Top 100 American Movie Quotes of the 21st Century: #26

The actor:Heath Ledger
The character:the Joker
The film:The Dark Knight
The line:“You wanna know how I got these scars?”

Do you ever sit around and think about how the blockbuster world was so in thrall to the Joker that Skyfall remade The Dark Knight with James Bond playing Batman? Every time a villain gets caught, to this day, I still hear this little voice whispering, “He wanted to get caught!” It’s not just recent movies. It happens with vintage 1940s noirs, too. It’s ludicrous and I want to be free of it. I’m just a guy who hasn’t made a dime off of motion pictures; can you imagine being a producer or executive whose livelihood depends how well you conceal the “He wanted to get caught!” trope?
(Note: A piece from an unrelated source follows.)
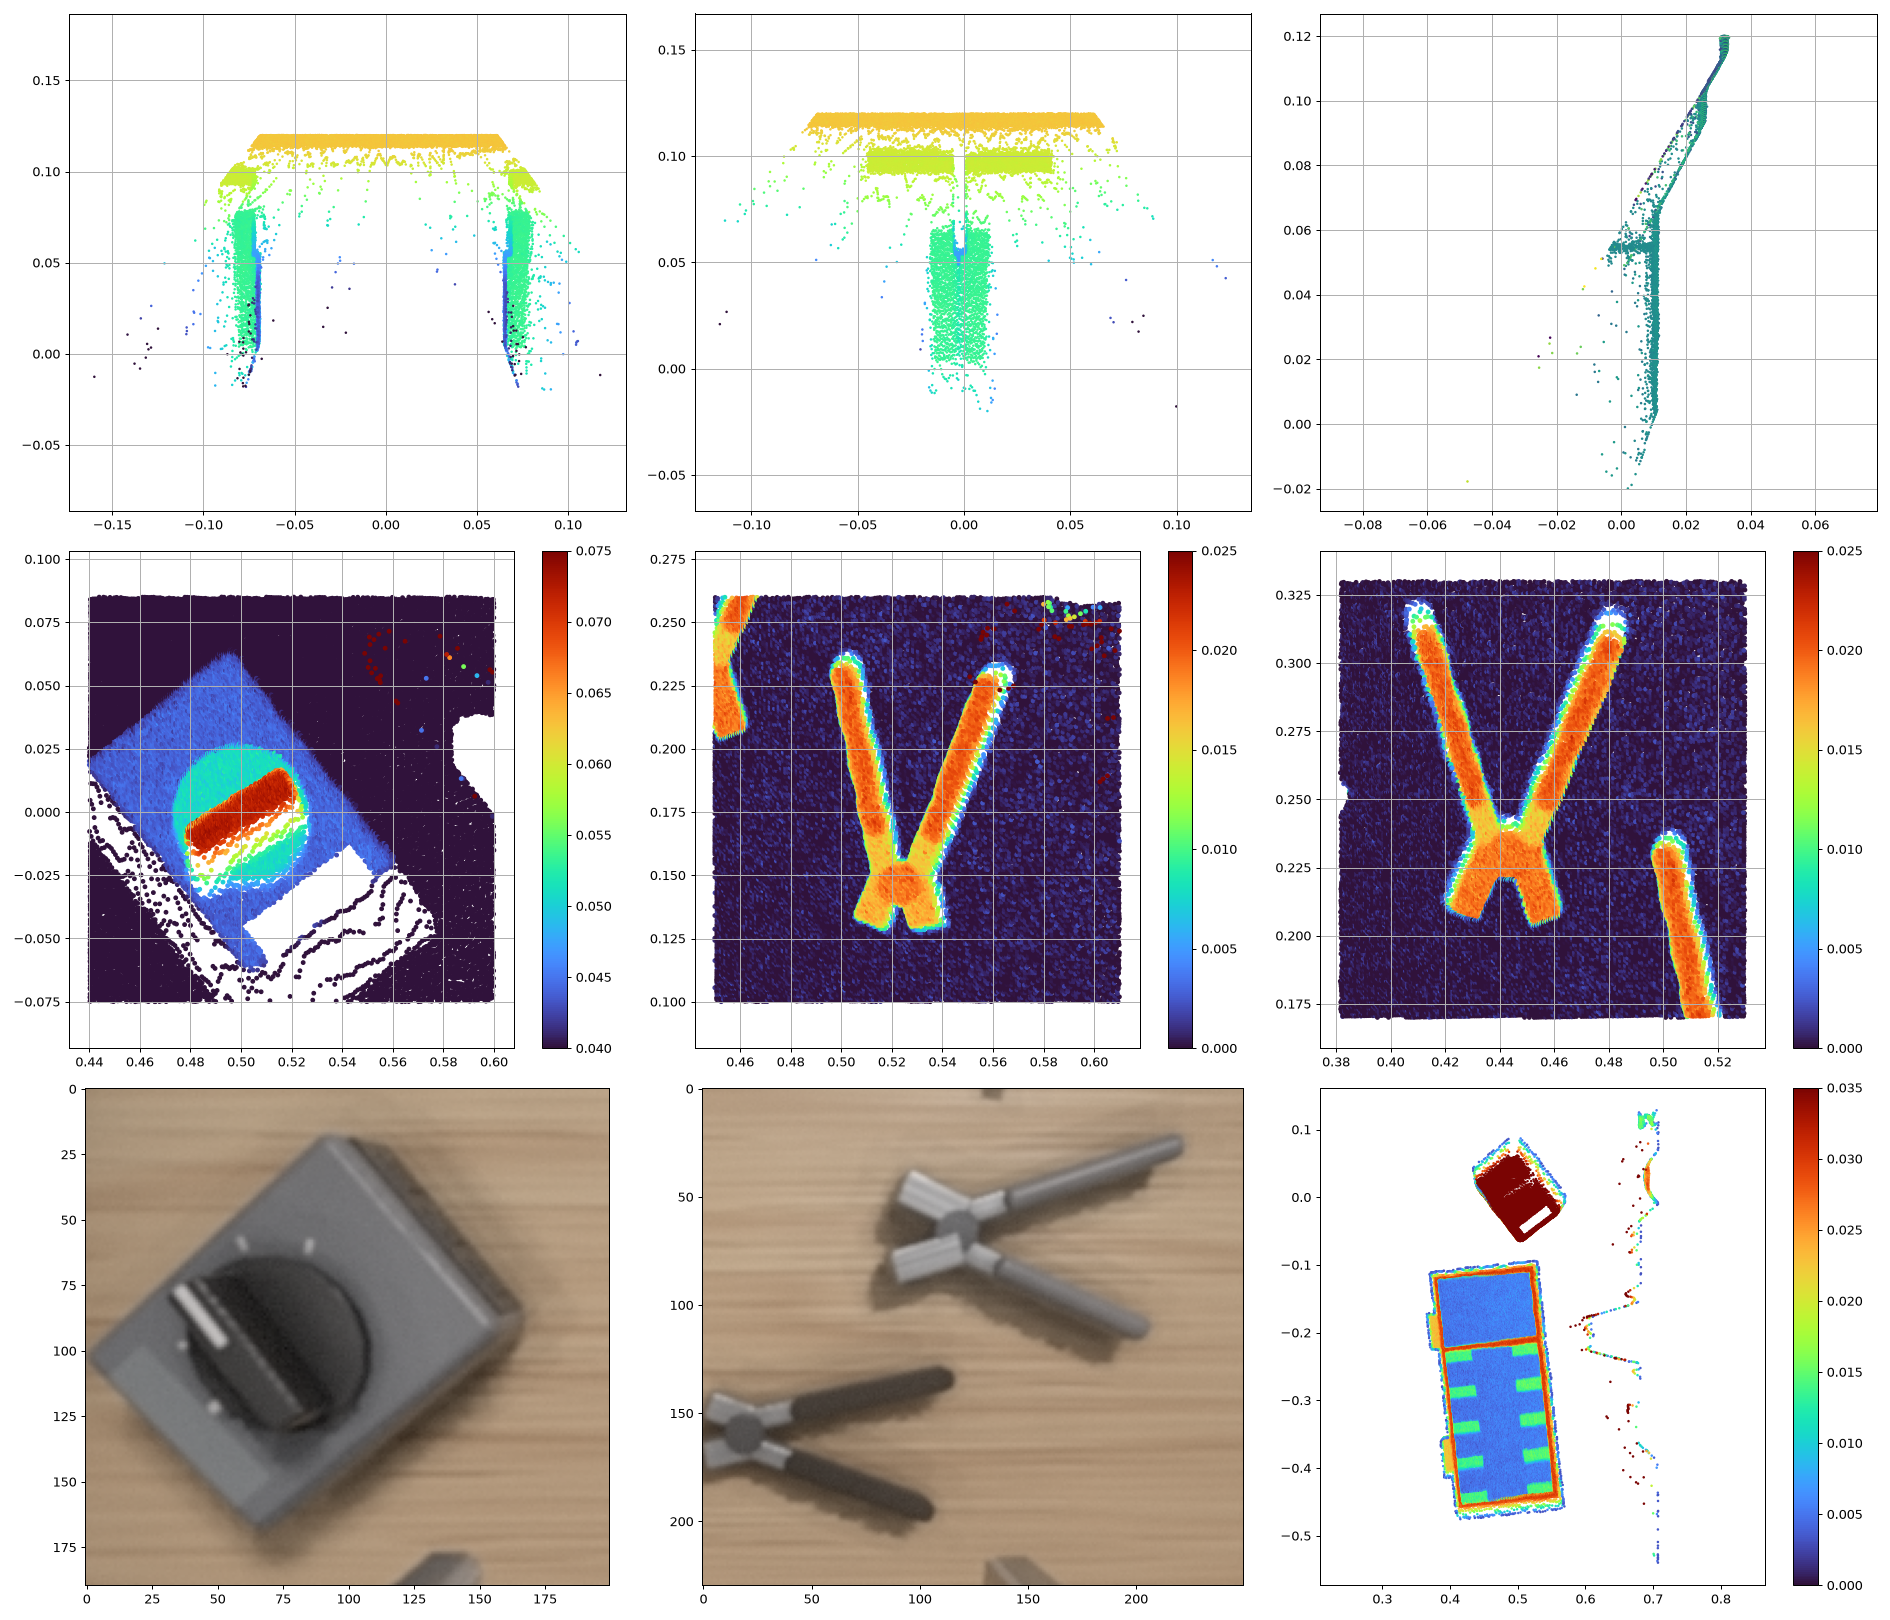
We’re fifteen years out from The Dark Knight now, or at least we will be in July; if you have a favorite pop culture site, doubtless they’ll have some retrospective coming up. I guess this counts as mine.

Superhero villainy couldn’t stay with the Joker forever, though even the MCU found itself looking for some kind of Joker-adjacent figure in its early going. Iron Man 2 sets up Malibu Tony Stark against Russian Tony Stark who’s willing to do the stuff that Tony is too Randian to do. (For Pete’s sake there’s even an alternate weapons dealer in Iron Man 2.) Thor sees our hero up against a giant robot, but of course it’s white knight competing against a trickster in Loki that spins things. What stands out in these films, Dark Knight included, is that the villain can only compete against the hero because he’s willing to do things the hero doesn’t really want to do. Who thinks that Thor is weaker than Loki? If you put Bruce Wayne and Jackanapes McTerrorism in the octagon, is there really any question who’d be able to beat up the other? The comic book movies of the early 21st Century didn’t invent the character foil, and neither did Jack Kirby or Stan Lee (or, most effectively, Chris Claremont) when they wrote those specific character foils in the first place. But there’s a massively influential period where the character foil villain is not merely ascendant in blockbuster film, but generally conceived of as the primary signifier of quality in such pictures. Thanos changed things; heck, he broke things so much that comic book movies are still trying to figure out how to recover short of “if he cracks his knuckles, 75% of all living things disappear.”

I’d wager that for most people, it’s what the Joker says in The Dark Knight that sticks out even more than his summer birthday party appearance or his appropriately shifty movements. I’m not quite there. As much as the quips have lingered with me, the image that I always come back to with Ledger’s Joker is that shot where he sticks his head out the window of that cop car, cooling himself down, releasing terminal levels of grease into Gotham’s air supply, being the dog that’s in the car rather than chasing it. The reason why I’ve gone with this line rather than another of the several that I could have picked from the Joker is because this is the most dehumanizing of the bunch. At first, it seems like this will be the most humanizing thing that he does. Here he is, sharing an intimate childhood memory! The stars are just like us! Of course, it’s not that easy. How he got those scars is purposely unknowable, because the Joker is not a human being. He’s transcended Bruce Wayne; he’s transcended all of us except the worst of us.